Vous attachez beaucoup d’importance à l’aspect humain…

« C’est une notion essentielle qu’on aurait facilement tendance à oublier en restant cantonné dans un bureau. Je passe donc beaucoup de temps avec les athlètes et leurs entraîneurs sur le terrain car il ne faut surtout pas se couper de leur réalité et de leur quotidien. Plus qu’un directeur, je me sens avant tout comme un professeur ou un grand frère qui essaye de leur transmettre des valeurs importantes comme le dialogue, l’échange, la culture de la gagne, l’amour du maillot ou le plaisir. Je suis heureux d’avoir pu greffer cette dimension humaine sur la technicité de l'athlé ».

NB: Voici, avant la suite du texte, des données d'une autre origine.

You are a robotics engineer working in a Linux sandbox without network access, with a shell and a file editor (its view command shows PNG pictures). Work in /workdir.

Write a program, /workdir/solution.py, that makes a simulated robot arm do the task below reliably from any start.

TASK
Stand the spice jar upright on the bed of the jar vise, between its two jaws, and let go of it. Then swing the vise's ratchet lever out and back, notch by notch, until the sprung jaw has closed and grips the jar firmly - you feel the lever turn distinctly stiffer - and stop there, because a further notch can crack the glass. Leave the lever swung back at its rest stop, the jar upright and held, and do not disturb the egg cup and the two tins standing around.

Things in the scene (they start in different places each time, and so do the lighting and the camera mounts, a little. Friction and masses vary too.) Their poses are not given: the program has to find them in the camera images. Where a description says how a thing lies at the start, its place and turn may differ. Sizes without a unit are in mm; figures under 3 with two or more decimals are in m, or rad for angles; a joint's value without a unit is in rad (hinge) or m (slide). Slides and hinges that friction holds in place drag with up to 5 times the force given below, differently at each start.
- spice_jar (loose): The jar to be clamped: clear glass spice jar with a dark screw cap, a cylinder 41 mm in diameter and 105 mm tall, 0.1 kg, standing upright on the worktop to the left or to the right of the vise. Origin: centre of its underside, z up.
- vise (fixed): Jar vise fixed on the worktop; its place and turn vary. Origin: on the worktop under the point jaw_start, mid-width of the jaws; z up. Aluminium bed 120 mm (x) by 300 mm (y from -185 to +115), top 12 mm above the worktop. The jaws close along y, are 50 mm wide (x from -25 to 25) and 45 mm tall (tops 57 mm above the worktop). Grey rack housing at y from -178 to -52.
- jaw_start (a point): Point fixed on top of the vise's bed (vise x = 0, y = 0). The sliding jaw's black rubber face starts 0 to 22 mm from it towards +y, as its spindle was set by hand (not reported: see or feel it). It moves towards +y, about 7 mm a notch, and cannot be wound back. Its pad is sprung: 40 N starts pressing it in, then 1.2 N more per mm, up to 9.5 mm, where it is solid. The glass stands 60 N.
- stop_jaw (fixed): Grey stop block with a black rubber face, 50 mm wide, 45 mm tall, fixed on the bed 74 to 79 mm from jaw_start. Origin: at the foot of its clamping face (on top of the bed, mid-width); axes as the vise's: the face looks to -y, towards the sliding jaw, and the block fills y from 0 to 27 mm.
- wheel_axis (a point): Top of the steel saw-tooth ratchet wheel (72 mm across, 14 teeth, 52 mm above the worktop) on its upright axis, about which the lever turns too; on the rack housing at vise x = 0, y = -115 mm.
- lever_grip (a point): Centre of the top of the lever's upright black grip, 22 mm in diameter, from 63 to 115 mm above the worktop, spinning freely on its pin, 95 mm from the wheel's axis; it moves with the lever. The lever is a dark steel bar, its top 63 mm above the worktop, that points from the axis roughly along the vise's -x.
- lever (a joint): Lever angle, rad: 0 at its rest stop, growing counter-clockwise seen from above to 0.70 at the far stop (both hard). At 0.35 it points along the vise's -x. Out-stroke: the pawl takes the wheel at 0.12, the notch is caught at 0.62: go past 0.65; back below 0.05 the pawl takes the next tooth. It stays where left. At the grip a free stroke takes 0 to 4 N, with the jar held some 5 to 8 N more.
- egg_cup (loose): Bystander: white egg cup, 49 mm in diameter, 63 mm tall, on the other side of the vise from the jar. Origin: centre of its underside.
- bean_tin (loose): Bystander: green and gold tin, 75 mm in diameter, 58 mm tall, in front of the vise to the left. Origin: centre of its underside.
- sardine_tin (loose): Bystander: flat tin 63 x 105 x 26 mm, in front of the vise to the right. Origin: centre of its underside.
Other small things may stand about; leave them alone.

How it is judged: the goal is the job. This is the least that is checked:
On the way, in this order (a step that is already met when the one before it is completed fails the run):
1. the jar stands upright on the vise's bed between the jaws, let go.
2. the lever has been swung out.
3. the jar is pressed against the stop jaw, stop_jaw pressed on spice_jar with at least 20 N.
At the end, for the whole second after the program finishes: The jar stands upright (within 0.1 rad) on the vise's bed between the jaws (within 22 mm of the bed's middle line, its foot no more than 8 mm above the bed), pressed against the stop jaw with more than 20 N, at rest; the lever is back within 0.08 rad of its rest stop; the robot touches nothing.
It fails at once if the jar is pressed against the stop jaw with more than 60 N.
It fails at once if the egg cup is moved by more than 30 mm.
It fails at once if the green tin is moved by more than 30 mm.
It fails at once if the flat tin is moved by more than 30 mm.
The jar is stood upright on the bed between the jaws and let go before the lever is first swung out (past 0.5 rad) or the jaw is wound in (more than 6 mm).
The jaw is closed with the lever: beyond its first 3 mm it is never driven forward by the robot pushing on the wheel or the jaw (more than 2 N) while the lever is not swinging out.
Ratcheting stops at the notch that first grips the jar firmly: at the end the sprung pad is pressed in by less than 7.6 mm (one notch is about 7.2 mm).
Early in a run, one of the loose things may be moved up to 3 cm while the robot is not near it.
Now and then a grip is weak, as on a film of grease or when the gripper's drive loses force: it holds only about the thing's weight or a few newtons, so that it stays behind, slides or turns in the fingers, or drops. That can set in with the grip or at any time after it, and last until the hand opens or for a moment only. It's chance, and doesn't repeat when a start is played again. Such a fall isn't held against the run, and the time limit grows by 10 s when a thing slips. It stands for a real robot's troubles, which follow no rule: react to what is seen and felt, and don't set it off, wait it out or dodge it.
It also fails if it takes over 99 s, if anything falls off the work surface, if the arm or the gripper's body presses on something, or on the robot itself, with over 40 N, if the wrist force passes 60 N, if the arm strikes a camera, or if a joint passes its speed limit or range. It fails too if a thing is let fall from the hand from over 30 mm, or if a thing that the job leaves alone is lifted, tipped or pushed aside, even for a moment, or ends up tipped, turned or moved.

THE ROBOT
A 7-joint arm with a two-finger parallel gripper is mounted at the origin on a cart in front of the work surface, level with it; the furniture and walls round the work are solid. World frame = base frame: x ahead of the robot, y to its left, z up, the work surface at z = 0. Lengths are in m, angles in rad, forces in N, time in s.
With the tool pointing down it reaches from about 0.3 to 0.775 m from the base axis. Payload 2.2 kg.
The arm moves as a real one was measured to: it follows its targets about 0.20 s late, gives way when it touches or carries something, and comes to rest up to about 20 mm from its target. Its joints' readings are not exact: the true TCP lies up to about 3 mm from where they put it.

Votre passé de sportif de haut niveau vous aide-t-il dans votre rôle de DTN ?

« Ça ne fait aucun doute. Médaillé d’argent en lutte aux J.O. de 1996, je suis avant tout un amoureux du sport. Après avoir fait mes études à l’INSEP et obtenu un diplôme de professeur de sport en 2000, j’ai gravi un à un les échelons de la Fédération française de lutte pendant 7 ans avant d’arriver dans le milieu de l’athlétisme. Au fil des années, je me suis enrichi de ce que faisaient les autres, j'ai beaucoup échangé avec l'athlétisme, le judo, la natation, l'escrime, l'aviron, tous les sports qui marchent. Je tire donc ma légitimité de mon passé d’athlète, d’une dose de bon sens et d'une connaissance pointue du monde sportif ».

Que peut-on souhaiter à l’athlétisme français pour les années à venir ?

« Que ça dure, tout simplement ! Barcelone restera gravé dans les mémoires mais il ne faut surtout pas tomber dans le triomphalisme. Dès l’année prochaine, l’équipe de France se confrontera à l’élite mondiale aux Mondiaux de Daegu, nous devons donc continuer de travailler sérieusement pour progresser tous ensemble. La route est encore longue d’ici aux J.O. de 2012 à Londres, notre objectif numéro 1. Barcelone n’était donc qu’une étape, le plus dur reste encore à accomplir ».

 

 ITINÉRAIRE

Ghani Yalouz

Né le 28 décembre 1967 à Casablanca (Maroc)

• Médaille d'argent en lutte gréco-romaine (moins de 69 kg) aux J.O. d'Atlanta en 1996.

• Obtention d’un diplôme de professeur de sport en 2000.

• Directeur des équipes de France de lutte gréco-romaine de 2000 à 2004, puis directeur des équipes de France et DTN adjoint chargé du Haut niveau de 2004 à 2007

• Nommé directeur technique national (DTN) de la lutte en France en janvier 2007.

• Nommé directeur technique national (DTN) de l'athlétisme français depuis mars 2009.